Western blot

Principe du Western blot

Le Western blot est une technique de biologie moléculaire qui permet de détecter des protéines spécifiques dans un mélange complexe. Après une séparation par électrophorèse sur gel (souvent SDS-PAGE), les protéines sont transférées sur une membrane (généralement en PVDF ou en nitrocellulose). Cette membrane est ensuite incubée avec un anticorps primaire spécifique à la protéine cible, suivi d'un anticorps secondaire marqué (par exemple, avec une enzyme ou une fluorophore). La détection s'effectue par réaction colorimétrique, chimiluminescente ou fluorescente, permettant d'identifier la protéine d'intérêt selon sa taille et son intensité.

Applications pratiques

Cette méthode est essentielle dans de nombreux domaines : recherche fondamentale sur les mécanismes biologiques, développement de médicaments, diagnostic de maladies (notamment les maladies neurodégénératives ou les cancers), et contrôle qualité dans les industries biotechnologiques.

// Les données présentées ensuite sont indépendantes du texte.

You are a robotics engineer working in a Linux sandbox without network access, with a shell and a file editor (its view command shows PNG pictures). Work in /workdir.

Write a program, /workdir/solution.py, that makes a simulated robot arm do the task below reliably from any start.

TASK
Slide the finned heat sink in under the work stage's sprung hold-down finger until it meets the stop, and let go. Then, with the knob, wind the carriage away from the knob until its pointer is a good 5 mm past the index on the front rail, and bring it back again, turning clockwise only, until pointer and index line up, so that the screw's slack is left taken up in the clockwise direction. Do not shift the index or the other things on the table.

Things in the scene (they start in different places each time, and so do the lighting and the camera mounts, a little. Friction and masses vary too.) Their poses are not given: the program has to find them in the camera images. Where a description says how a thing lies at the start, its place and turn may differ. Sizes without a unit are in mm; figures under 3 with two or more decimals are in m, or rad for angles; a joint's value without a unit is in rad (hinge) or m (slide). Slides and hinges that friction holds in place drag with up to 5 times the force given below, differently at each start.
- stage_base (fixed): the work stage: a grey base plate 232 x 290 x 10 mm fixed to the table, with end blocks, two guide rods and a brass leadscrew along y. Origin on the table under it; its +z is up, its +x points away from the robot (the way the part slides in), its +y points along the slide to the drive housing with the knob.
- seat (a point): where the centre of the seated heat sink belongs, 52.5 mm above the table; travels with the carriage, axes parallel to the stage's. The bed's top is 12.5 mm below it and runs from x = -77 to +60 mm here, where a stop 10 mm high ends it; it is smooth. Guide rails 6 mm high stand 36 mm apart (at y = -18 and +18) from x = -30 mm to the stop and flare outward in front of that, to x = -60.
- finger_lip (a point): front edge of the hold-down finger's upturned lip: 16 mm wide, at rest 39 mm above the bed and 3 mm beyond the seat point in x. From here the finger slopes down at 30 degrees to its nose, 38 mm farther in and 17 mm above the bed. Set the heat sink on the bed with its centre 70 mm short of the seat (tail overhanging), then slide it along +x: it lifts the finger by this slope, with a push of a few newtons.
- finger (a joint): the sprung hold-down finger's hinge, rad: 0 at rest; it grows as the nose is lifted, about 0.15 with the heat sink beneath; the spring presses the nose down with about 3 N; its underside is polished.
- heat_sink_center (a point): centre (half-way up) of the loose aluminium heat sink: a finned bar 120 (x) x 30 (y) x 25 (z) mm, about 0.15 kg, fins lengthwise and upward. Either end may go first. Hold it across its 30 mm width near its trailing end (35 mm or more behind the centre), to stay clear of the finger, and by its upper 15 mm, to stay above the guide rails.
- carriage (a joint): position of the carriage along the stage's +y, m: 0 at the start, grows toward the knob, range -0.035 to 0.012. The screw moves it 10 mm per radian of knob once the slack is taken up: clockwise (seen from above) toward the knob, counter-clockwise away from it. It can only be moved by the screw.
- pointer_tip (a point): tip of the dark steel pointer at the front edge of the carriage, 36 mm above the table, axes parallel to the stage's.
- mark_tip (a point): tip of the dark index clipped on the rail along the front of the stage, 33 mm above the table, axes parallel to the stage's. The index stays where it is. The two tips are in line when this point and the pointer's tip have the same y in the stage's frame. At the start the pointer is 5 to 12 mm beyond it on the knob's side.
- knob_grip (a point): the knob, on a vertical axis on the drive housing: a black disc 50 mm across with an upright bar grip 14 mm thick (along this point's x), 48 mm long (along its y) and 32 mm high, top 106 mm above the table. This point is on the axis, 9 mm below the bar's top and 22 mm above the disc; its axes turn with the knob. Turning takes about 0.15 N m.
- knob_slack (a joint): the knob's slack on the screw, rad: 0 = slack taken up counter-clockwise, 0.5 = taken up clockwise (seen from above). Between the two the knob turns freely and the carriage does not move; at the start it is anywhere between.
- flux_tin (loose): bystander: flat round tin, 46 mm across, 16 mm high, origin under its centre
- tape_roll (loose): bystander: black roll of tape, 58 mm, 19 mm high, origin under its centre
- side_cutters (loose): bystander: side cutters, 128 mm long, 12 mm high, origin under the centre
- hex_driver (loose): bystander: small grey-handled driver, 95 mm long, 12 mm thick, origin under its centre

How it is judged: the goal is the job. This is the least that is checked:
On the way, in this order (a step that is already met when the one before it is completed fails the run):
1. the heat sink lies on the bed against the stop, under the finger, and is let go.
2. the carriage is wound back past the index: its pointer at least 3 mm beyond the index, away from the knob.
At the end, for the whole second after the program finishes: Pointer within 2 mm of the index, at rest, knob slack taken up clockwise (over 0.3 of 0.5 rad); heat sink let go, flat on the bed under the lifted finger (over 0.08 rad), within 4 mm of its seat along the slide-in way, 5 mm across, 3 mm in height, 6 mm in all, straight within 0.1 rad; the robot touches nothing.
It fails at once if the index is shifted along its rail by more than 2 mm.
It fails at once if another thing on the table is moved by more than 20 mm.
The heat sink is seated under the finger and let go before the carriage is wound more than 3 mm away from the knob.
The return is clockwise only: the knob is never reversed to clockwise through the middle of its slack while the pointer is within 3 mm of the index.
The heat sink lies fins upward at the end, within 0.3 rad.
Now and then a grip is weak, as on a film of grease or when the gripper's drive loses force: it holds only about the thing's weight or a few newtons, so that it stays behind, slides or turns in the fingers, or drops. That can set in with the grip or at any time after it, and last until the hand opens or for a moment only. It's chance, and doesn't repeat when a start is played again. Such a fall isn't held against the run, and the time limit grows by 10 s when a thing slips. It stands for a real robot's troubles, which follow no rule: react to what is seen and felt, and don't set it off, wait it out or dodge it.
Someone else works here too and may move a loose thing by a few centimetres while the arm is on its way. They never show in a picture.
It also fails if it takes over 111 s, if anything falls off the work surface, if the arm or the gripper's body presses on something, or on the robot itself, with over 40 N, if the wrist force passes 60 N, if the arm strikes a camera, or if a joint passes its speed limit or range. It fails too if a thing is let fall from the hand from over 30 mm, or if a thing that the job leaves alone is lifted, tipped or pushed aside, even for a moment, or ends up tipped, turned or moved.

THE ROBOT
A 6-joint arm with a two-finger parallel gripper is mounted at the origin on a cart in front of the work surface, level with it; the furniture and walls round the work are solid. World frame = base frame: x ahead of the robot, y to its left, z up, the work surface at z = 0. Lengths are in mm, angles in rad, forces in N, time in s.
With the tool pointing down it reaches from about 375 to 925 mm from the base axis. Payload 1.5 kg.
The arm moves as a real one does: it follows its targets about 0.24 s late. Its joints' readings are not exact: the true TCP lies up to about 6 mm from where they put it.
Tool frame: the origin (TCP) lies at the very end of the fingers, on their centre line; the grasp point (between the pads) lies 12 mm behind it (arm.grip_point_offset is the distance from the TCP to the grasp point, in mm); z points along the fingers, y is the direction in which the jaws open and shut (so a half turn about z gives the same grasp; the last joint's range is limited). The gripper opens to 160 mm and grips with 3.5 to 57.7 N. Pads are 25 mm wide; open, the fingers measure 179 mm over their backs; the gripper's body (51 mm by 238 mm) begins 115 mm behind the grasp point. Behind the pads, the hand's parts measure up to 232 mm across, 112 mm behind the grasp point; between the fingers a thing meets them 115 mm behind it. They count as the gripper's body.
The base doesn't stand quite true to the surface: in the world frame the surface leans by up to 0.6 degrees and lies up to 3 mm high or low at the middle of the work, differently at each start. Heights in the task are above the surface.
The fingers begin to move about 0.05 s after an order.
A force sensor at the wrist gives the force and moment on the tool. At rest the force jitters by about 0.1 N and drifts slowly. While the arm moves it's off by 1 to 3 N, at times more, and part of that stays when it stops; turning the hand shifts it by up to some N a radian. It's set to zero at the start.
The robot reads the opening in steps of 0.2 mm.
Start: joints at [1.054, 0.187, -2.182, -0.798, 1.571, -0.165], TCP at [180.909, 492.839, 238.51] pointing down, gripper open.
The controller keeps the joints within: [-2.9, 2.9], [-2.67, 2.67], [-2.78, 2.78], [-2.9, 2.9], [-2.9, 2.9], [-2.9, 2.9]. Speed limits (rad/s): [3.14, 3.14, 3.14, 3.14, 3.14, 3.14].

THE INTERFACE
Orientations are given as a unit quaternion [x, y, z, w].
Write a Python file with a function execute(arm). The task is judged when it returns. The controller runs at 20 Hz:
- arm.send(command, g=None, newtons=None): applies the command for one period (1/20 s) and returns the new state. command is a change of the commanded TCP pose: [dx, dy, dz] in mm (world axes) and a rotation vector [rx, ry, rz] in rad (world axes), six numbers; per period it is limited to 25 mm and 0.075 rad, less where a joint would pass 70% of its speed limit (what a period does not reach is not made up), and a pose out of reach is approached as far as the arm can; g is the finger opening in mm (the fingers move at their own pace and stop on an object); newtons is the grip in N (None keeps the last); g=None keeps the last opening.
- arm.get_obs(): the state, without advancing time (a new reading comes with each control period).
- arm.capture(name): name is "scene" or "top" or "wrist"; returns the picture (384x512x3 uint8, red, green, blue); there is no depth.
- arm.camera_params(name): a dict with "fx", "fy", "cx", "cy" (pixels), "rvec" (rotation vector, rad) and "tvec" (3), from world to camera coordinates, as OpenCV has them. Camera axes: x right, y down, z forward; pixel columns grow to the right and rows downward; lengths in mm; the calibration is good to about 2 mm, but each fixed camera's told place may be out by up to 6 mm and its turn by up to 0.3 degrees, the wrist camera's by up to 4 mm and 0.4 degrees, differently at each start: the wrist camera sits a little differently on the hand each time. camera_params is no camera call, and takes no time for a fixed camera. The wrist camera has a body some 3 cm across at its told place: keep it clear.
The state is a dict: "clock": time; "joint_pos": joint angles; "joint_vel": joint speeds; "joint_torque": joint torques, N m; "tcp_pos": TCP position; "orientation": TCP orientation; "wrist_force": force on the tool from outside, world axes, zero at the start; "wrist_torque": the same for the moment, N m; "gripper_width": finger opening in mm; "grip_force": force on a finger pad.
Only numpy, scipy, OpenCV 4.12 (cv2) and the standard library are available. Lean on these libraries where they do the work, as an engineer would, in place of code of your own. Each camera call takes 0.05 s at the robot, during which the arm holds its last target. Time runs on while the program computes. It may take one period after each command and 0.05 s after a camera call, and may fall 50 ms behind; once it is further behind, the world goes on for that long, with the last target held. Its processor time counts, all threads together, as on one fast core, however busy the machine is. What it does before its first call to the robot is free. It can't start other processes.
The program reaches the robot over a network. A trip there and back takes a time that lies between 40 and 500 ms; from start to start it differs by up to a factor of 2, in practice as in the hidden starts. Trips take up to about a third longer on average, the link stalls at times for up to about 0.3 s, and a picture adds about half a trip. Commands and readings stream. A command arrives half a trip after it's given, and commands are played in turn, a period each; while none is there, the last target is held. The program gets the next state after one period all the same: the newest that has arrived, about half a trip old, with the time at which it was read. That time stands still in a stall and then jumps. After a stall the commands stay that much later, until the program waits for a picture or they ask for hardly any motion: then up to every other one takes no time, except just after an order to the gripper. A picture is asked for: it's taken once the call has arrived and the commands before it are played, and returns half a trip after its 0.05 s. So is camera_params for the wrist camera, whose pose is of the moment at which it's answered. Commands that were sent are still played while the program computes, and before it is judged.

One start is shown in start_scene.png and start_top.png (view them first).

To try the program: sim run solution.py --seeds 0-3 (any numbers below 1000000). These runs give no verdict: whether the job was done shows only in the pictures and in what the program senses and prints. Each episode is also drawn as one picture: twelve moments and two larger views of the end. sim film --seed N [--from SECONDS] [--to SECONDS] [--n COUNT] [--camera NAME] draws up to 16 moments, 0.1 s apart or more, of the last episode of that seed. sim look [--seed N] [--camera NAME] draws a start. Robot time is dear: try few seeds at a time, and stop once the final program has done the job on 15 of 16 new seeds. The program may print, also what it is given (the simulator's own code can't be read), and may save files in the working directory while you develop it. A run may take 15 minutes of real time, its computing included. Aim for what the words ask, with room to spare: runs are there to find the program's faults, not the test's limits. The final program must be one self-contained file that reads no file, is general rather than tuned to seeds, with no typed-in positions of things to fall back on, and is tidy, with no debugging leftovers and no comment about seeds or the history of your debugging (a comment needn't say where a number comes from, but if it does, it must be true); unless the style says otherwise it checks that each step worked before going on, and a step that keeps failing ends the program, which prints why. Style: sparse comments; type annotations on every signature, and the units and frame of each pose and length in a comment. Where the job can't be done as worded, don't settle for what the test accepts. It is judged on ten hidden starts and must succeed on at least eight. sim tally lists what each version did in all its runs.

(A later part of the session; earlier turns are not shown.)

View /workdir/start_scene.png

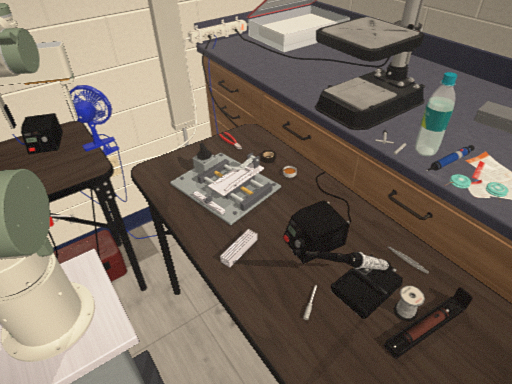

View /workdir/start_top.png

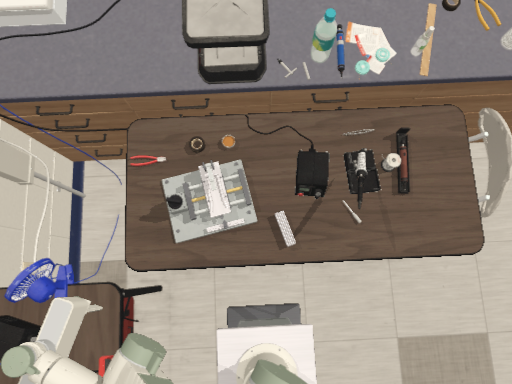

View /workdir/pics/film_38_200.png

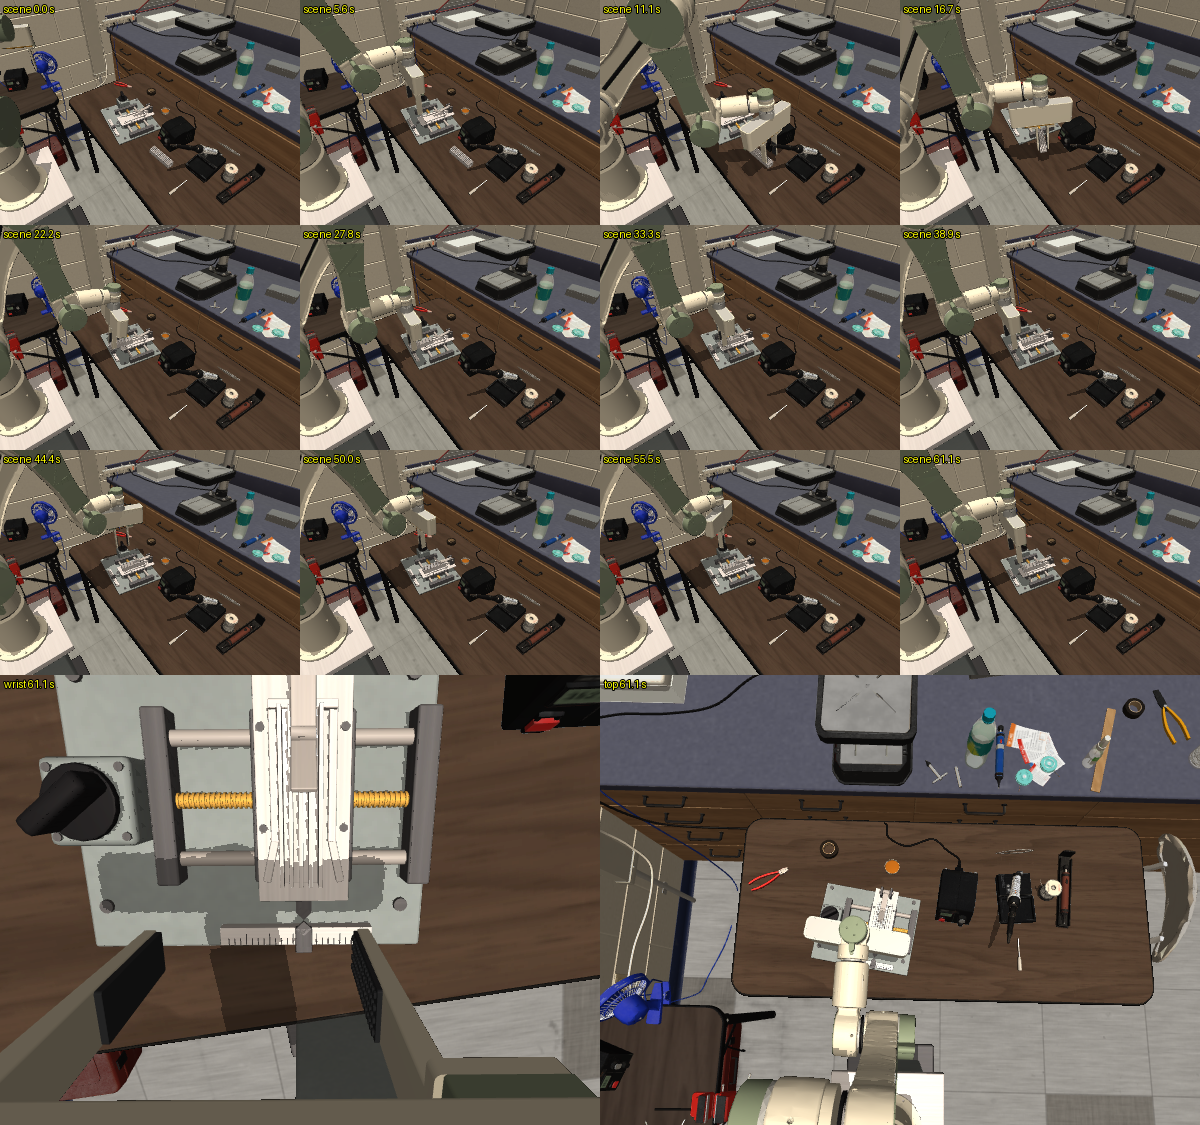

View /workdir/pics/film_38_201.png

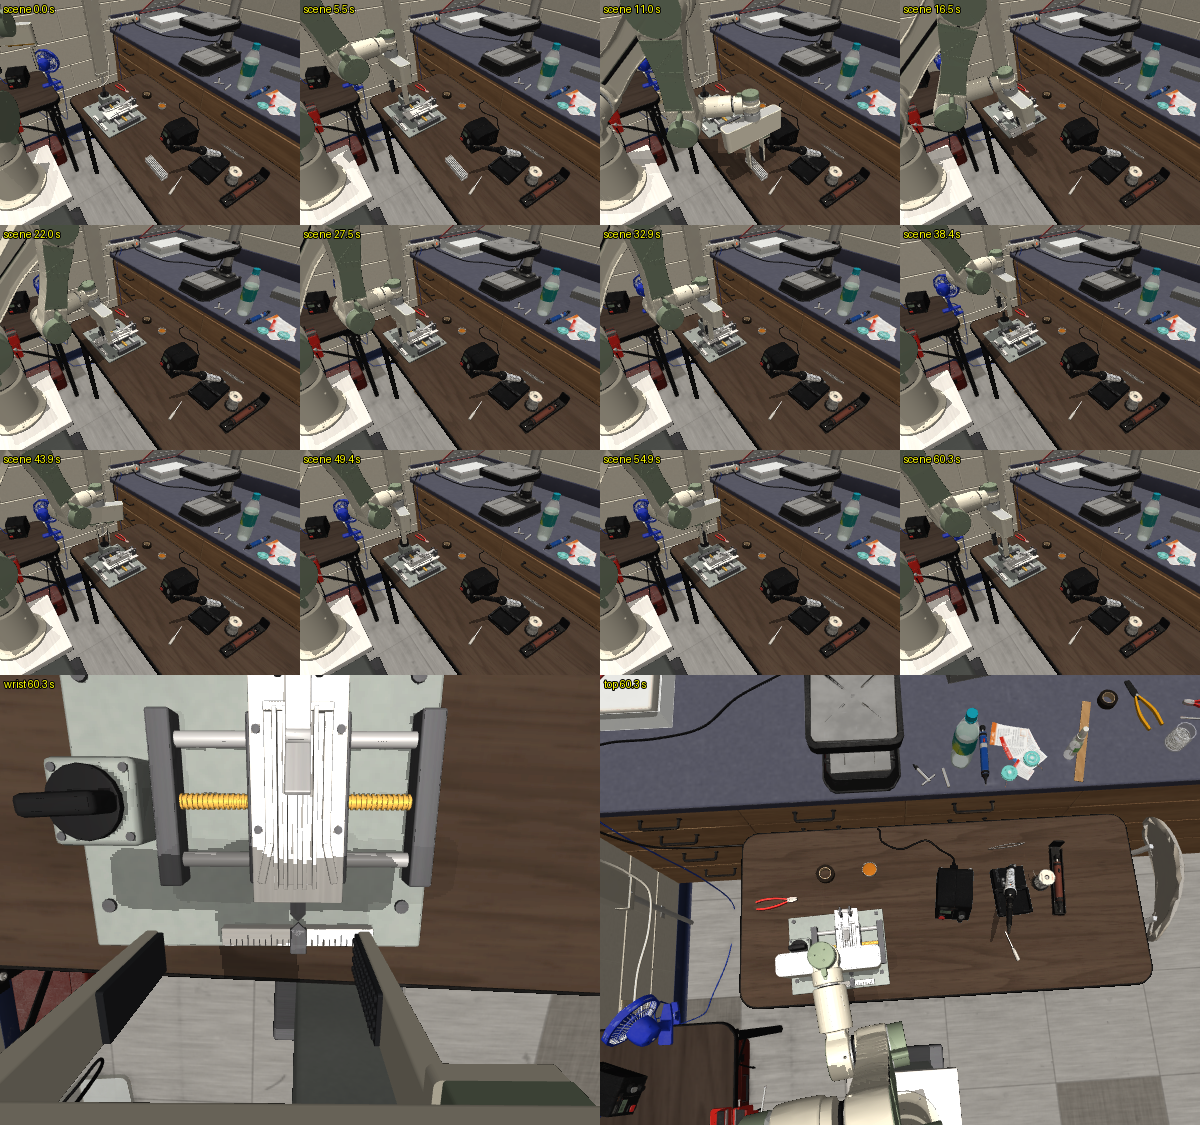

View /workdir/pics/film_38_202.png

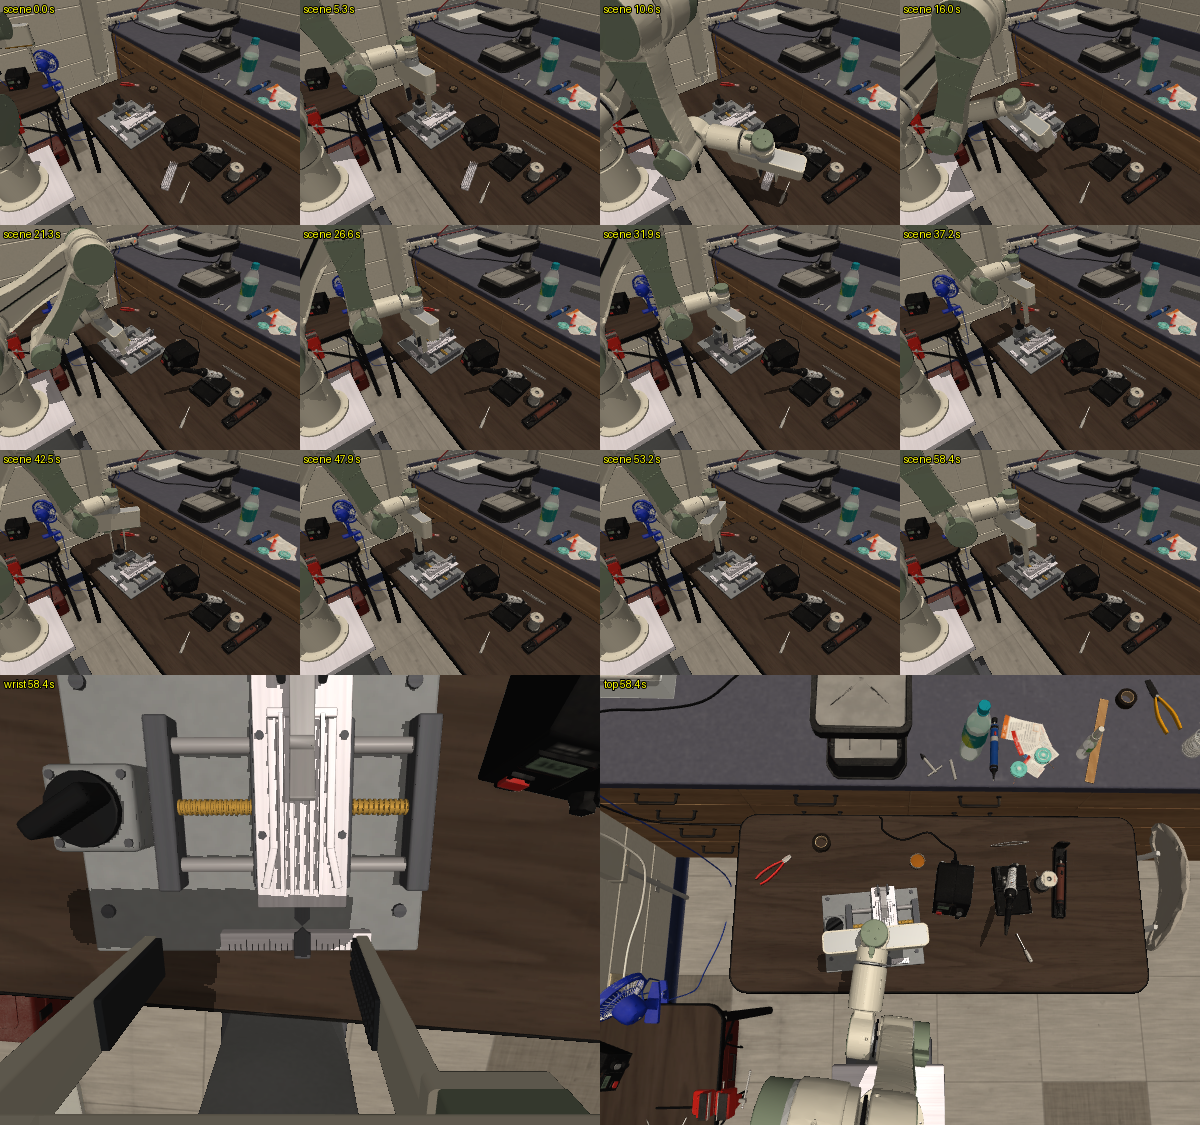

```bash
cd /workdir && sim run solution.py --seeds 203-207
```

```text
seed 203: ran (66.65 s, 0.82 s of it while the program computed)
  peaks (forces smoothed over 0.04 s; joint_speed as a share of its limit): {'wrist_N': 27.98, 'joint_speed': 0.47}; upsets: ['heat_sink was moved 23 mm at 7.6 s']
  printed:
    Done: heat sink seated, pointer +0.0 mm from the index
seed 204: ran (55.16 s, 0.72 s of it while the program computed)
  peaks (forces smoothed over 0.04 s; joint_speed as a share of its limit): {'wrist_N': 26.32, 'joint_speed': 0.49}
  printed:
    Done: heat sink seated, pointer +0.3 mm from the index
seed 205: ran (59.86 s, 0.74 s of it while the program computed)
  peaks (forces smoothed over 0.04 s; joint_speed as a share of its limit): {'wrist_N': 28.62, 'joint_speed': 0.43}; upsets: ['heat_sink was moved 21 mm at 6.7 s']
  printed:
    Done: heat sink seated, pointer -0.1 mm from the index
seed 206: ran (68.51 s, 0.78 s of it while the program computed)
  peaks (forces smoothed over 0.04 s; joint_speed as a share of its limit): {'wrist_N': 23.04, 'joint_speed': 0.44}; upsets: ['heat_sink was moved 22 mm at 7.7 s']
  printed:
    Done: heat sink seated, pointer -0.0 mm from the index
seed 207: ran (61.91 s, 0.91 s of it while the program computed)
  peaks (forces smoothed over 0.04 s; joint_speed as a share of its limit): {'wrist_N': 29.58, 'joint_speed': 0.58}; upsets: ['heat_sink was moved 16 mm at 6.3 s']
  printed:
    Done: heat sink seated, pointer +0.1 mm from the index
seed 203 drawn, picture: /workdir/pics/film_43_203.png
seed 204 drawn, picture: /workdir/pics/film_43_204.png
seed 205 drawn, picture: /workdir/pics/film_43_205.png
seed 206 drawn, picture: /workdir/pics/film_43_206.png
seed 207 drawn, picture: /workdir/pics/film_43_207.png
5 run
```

Elle permet de confirmer l'expression d'une protéine, d'évaluer son niveau d'expression, ou de détecter des modifications post-traductionnelles comme la phosphorylation.

Limites et considérations

Le Western blot peut être sensible aux variations de préparation d'échantillons, à la qualité des anticorps, ou à la présence d'anticorps non spécifiques. Une bonne optimisation des conditions (temps d'incubation, dilutions, blocage) est cruciale pour obtenir des résultats fiables. De plus, il est moins adapté à l'analyse quantitative précise comparé à des méthodes comme la spectrométrie de masse ou les immunoessais quantitatifs.

Concepts connexes

Les techniques complémentaires incluent le Southern blot (pour l'ADN), le Northern blot (pour l'ARN), ainsi que les immunoessais comme l'ELISA, qui offrent des alternatives plus automatisées et quantitatives.